10 000 livres touchés selon les responsables de la BnF,  35 à 40 000 selon la Fédération syndicale unitaire (FSU)…

L’information a mit du temps à circuler – mardi soir, le site internet Actualitté était le premier à la révéler. Entre 10 000 et 40 000 ouvrages, livres et manuscrits, ont été endommagés suite à une inondation des locaux de la BnF dimanche soir, la bibliothèque François Mitterand à Paris – Tolbiac. La rupture d’une canalisation en est à l’origine.

Entre cachotteries et bataille des chiffres

photo de LPLT, licence Creative Commons 3.0
la bibliothèque François Mittérand, photo de LPLT, licence Creative Commons 3.0

Expliquer aux habitants d’un pays que son patrimoine commun est perdu ne se fait pas, surtout en période de contestation. Est-ce pour cette raison que les déclarations sont si contradictoires ? … 12 000 livres selon les sources officielles, qui signalent que les ouvrages concernés sont surtout postérieurs à 1850, que « ce sinistre n’entraînera pas de perte irrémédiable pour le patrimoine », et que « plus de la moitié des livres auront réintégré les magasins en fin de semaine ». Elle insiste aussi sur des travaux de mise en conformité progressifs, réalisés depuis 2001.

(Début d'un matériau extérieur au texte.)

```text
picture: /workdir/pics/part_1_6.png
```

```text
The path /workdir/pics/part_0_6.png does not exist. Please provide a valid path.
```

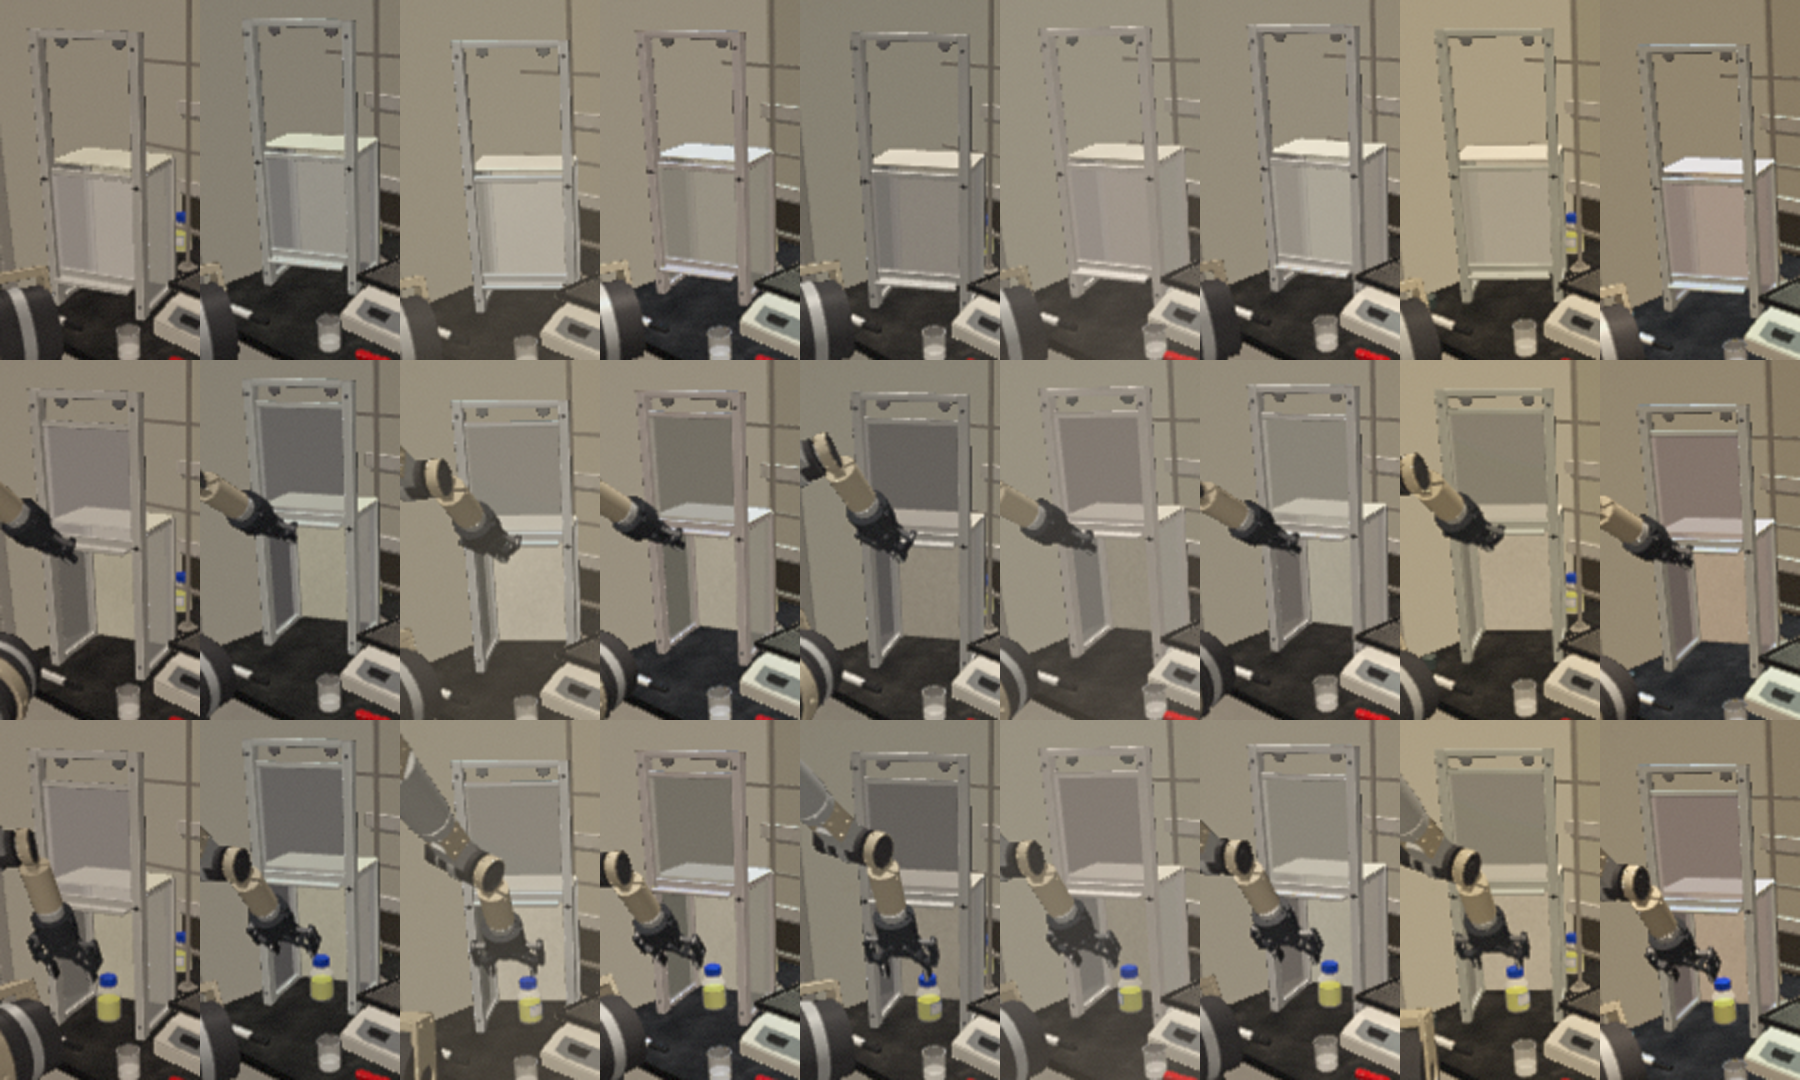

Mais les personnes qui travaillent actuellement à tenter de sauver ce qui peut l’être donnent d’autres chiffres : 35 à 40 000 ouvrages. Les livres sortis de la bibliothèque mardi soir représentaient… un kilomètre, mis bout à bout. Elles ajoutent que la BnF a déjà subi une inondation en 2004, et que la direction savait dès 2007, grâce à un audit, que les infrastructures liées à la circulation de l’eau étaient vétustes. Enfin, le syndicaliste Jean-François Besançon signale que « contrairement à ce que dit la direction, il n’y a pas de double » de ces ouvrages.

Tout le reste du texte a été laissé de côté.